Contoh dari sistem ini adalah jenis pajak PPN (Pajak Pertambahan Nilai) dan PPh
(Pajak Penghasilan). Sistem ini sudah diterapkan dan mulai diberlakukan setelah masa
reformasi pajak di tahun 1983. Sistem ini juga berlaku hingga hari ini. Dimana pajak
akan disetor langsung oleh pemungut pajak.
2. Official Assessment System
Sistem pemungutan pajak yang satu ini berbeda dengan Self Assessment System,
pada sistem pemungutan pajak ini pemungutan pajak yang membebankan wewenang
untuk menentukan besarnya pajak terutang pada petugas perpajakan sebagai
pemungut pajak kepada seorang wajib pajak. Pada sistem ini, para wajib pajak
bersikap lebih pasif dan nilai pajak terutangnya akan diketahui setelah dikeluarkan
surat ketetapannya oleh petugas perpajakan.
Contoh dari sistem ini adalah Pajak Bumi Bangunan (PBB), wajib pajak tidak
perlu lagi menghitung besaran pajaknya, mereka hanya tinggal melakukan
pembayaran sesuai dengan Surat Pembayaran Pajak Terutang (SPPT) yang
dikeluarkan oleh Kantor Pelayanan Pajak (KPP).
3. Withholding System
Sistem pemungutan pajak ini, besaran pajaknya dihitung oleh pihak ketiga. Pihak
ketiga yang dimaksud ini bukan wajib pajak dan juga bukan petugas pajak. Jenis
pajak yang menggunakan withholding system ini adalah PPh pasal 21, PPh pasal 22,
PPh pasal 23, PPh Final Pasal 4 ayat (2) dan PPN. Biasanya yang digunakan sebagai
bukti atas pelunasannya adalah bukti potong atau bukti pungut dalam withholding
system ini. Tetapi beberapa kasus ada yang menggunakan Surat Setoran Pajak (SSP).
Bukti potongan itu nantinya dilampirkan dengan SPT Tahunan dari wajib pajak yang
bersangkutan.
Contohnya : pemotongan penghasilan karyawan yang dilakukan oleh seorang
bendahara sebuah instansi atau HRD dalam sebuah perusahaan. Jadi, karyawan
tersebut tidak lagi perlu mengurus pajak untuk membayarkan pajak miliknya. Namun
pihak ketiga lah yang akan menghitungnya.
D. PPh Mr. Joko
 Penghasilan bersih (Rp)
Penghasilan Bruto/tahun = 100.000.000
(-) biaya jabatan 100.000.000 x 0,05 = (5000.000)
(-) iuran pensiun 2000.000 x 12 = (24.000.000)
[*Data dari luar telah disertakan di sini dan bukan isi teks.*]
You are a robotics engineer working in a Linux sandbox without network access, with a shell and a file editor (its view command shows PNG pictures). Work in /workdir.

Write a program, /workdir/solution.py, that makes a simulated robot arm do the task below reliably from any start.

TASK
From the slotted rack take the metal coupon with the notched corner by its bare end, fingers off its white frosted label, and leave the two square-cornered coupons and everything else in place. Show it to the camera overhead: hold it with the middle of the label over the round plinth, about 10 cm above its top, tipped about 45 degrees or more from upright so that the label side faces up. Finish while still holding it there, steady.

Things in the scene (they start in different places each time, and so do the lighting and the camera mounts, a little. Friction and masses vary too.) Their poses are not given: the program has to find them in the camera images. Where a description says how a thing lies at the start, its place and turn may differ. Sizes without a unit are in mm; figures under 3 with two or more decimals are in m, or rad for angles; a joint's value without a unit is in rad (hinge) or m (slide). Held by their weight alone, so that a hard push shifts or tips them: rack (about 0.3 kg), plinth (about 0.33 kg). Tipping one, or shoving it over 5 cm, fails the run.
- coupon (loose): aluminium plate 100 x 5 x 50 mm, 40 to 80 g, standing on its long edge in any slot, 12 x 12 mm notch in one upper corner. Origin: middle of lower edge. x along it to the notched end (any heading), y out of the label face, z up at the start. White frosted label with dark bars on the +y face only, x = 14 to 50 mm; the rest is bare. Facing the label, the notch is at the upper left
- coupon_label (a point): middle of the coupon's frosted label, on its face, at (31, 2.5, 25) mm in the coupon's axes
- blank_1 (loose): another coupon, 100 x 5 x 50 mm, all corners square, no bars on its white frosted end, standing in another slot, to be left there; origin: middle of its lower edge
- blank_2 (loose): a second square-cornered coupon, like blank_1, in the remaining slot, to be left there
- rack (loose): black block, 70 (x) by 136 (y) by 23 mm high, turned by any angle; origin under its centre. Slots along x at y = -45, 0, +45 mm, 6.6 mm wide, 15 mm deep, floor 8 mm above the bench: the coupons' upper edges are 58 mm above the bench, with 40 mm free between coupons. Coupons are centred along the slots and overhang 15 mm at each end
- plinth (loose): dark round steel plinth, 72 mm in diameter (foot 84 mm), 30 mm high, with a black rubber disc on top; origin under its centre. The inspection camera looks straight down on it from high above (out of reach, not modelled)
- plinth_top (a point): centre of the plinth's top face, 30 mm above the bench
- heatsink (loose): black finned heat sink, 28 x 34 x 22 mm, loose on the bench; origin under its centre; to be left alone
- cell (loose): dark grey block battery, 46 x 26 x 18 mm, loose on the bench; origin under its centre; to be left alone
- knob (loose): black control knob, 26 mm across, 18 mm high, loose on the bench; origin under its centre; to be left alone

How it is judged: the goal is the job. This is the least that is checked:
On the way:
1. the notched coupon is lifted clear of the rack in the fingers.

Penghasilan neto setahun = 71.000.000


 PTKP K/1 ( PTKP = pribadi, istri, anak) (Rp)
54.000.000 + 4.500.000 + 4.500.000 = 63.000.000
 Perhitungan PKP (Rp)
PH neto setahun – PTKP = 71.000.000 – 63000.000
= 8000.000

 Hitungan PPh (PKP x %PPh)


PKP < Rp 50.000.000 maka pajak yang dibayarkan 5% dari PKP, jadi :
= Rp 8.000.000 x 5%
= Rp 400.000
Maka PPh yang harus di bayarkan Mr.joko sebesar Rp. 400.000
E. PPh Mr. Burhan
Penghasilan/bln = 2.500.000
Penghasilan/tahun 2.500.000 x 12 = 30.000.000
Berdasarkan Bab v pasal 9Peraturan Direktur Jendral Pajak (PER) Nomor PER-
16/PJ/2016, dasar pengenaan dan pemotongan pasal PPh 21 pegawai tidak tetap dengan
enghasilan perbulan melewati Rp 4.500.000 atau Rp. 54.000.000 pertahun dari kasus di
atas Mr. Burhan hanya berpenghasilan Rp. 2.500.000 dan dalam setahun penghasilan Mr.
Burhan Rp. 30.000.000. Jadi dari kasus di atas Mr. Burhan tidak dikenakan PPh 21.